By Golnaz Esfandiari, RFE/RL
Opponents of Iranian President Mahmud Ahmadinejad are reportedly considering action to stop a large gathering the government plans to hold on April 15.
Iranian President Mahmud Ahmadinejad (left) with his adviser and possible successor, Esfandiari Rahim Mashaei
Ahmadinejad’s critics -- who accuse him of attempting a power grab akin to what Russian President Vladimir Putin did when he stepped down to become prime minister for one term before retaking the presidency -- believe the meeting will be used by the Iranian president and his close circle to influence the June 14 presidential vote.
The dispute is just the latest episode in an ongoing power struggle between Ahmadinejad and hard-liners aligned with Supreme Leader Ayatollah Ali Khamenei, whom he has repeatedly challenged.
The Iranian president’s second term ends in four months and the country’s constitution prevents him from running for a third term.
Some critics have referred to the gathering at Tehran’s Azadi Stadium, which has a capacity of 100,000, as an election meeting. They say Ahmadinejad will use the occasion to unofficially announce the man he has groomed to succeed him, believed to be close aide Esfandiari Rahim Mashaei.
A presidential deputy was quoted last week as saying that the gathering is simply aimed at thanking the committee that facilitates travel inside Iran, an event that has been held before in other cities.

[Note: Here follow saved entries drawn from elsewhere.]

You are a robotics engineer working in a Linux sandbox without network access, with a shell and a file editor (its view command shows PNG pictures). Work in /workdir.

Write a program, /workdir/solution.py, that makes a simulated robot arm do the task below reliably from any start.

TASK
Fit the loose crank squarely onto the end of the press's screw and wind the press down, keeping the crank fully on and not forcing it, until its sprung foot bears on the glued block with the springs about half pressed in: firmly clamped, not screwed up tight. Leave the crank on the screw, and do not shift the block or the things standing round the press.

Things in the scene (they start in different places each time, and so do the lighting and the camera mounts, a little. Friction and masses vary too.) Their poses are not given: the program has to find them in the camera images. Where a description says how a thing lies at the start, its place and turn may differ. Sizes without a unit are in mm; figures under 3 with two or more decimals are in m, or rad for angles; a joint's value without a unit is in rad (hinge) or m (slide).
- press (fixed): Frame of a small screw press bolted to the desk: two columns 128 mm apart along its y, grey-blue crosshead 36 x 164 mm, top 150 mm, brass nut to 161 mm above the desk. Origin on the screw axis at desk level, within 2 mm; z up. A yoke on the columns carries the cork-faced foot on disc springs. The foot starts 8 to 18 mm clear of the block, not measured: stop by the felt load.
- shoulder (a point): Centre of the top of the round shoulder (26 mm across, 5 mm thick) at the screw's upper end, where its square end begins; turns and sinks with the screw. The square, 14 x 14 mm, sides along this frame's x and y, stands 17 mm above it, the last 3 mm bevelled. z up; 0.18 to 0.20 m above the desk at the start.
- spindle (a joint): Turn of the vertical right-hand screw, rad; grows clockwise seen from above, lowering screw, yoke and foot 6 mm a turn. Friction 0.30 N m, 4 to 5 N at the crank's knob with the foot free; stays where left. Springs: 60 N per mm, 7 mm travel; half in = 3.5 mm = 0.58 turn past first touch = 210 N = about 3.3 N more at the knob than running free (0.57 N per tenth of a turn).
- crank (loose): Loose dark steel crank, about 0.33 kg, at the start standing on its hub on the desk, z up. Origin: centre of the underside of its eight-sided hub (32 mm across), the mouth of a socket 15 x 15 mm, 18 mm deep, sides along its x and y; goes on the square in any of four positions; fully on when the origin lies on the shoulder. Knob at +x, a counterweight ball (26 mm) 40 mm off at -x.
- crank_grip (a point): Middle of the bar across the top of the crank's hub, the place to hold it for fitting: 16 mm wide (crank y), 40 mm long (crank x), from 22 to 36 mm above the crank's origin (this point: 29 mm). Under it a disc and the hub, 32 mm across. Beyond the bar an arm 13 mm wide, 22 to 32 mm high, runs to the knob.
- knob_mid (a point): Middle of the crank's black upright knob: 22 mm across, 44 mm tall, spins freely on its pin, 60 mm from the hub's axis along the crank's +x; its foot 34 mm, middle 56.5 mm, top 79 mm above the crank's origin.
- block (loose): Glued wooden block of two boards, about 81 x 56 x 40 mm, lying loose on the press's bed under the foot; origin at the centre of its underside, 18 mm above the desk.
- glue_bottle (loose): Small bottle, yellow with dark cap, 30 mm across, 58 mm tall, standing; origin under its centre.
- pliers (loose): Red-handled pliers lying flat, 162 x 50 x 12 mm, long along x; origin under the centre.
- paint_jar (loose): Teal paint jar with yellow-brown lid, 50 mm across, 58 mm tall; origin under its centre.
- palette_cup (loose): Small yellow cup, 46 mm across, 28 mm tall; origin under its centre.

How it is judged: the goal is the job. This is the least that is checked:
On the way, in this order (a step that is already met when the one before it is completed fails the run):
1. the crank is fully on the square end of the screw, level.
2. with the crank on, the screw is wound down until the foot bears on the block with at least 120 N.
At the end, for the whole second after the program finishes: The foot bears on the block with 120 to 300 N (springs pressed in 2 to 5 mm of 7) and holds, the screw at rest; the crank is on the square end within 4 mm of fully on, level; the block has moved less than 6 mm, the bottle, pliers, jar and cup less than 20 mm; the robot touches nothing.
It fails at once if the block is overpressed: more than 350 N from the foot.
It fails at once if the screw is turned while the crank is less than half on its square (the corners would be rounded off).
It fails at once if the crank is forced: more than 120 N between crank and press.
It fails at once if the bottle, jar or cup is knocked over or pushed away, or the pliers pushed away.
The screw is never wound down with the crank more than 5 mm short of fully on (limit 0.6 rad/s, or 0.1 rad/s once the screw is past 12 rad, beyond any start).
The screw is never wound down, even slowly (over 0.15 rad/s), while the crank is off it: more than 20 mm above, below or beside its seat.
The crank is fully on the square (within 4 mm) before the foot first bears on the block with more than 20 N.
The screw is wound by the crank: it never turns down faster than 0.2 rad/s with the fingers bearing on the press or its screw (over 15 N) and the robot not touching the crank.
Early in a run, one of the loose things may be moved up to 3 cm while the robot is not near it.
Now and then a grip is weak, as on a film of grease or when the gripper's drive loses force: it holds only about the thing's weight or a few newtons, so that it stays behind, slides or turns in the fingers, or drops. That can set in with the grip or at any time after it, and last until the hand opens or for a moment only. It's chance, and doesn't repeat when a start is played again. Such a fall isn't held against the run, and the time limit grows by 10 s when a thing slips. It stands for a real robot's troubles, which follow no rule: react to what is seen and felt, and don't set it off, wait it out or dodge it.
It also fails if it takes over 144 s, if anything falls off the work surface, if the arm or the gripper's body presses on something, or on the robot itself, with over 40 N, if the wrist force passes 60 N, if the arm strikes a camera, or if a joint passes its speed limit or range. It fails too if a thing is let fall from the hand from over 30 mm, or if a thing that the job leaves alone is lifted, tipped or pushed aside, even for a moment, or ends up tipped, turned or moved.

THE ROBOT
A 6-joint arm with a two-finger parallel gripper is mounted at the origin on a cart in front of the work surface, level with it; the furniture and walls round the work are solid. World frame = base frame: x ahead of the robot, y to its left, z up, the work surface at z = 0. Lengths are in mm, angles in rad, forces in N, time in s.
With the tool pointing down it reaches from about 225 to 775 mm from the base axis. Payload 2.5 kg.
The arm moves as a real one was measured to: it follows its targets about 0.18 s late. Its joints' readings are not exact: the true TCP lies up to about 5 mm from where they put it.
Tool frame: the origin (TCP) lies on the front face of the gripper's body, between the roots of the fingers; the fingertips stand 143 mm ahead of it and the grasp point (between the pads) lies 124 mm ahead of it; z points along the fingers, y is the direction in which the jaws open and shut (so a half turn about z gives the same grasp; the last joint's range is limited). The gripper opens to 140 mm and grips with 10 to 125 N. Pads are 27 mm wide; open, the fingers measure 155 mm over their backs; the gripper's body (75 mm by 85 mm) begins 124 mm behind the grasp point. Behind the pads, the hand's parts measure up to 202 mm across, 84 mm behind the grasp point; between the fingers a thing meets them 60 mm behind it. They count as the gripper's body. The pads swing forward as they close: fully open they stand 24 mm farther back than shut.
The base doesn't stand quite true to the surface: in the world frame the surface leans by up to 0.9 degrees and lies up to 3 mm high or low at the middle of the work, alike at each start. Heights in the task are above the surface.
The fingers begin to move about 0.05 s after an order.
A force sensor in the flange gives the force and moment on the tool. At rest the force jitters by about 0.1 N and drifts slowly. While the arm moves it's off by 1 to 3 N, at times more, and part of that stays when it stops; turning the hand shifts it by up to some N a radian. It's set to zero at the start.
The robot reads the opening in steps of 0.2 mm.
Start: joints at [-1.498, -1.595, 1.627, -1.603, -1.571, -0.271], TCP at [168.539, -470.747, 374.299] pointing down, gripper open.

Ahmadinejad’s opponents are not convinced, however, and some appear to be moving to either cancel or control the event.
Earlier this week, the judiciary’s parliamentary adviser, Hojatoleslam Mohammad Banayi, said the judiciary is looking into the gathering.
He said if any election-related behavior takes place, the judiciary’s “prevention body” will take action.
The “Arman” daily reported on April 8 that senior lawmaker Mohammad Reza Pourebrahimi has asked Iran’s Supreme National Security Council to cancel the gathering. The daily added that the parliament’s National Security Committee is planning to look into the reasons behind the gathering and its possible dimensions. That, “Arman” reports, could result in its cancellation.
But the daily also asks whether it’s not too late for such a move, writing: “Will the government allow such an important and vital meeting, on which it has certainly spent a lot of money, to be so easily canceled?”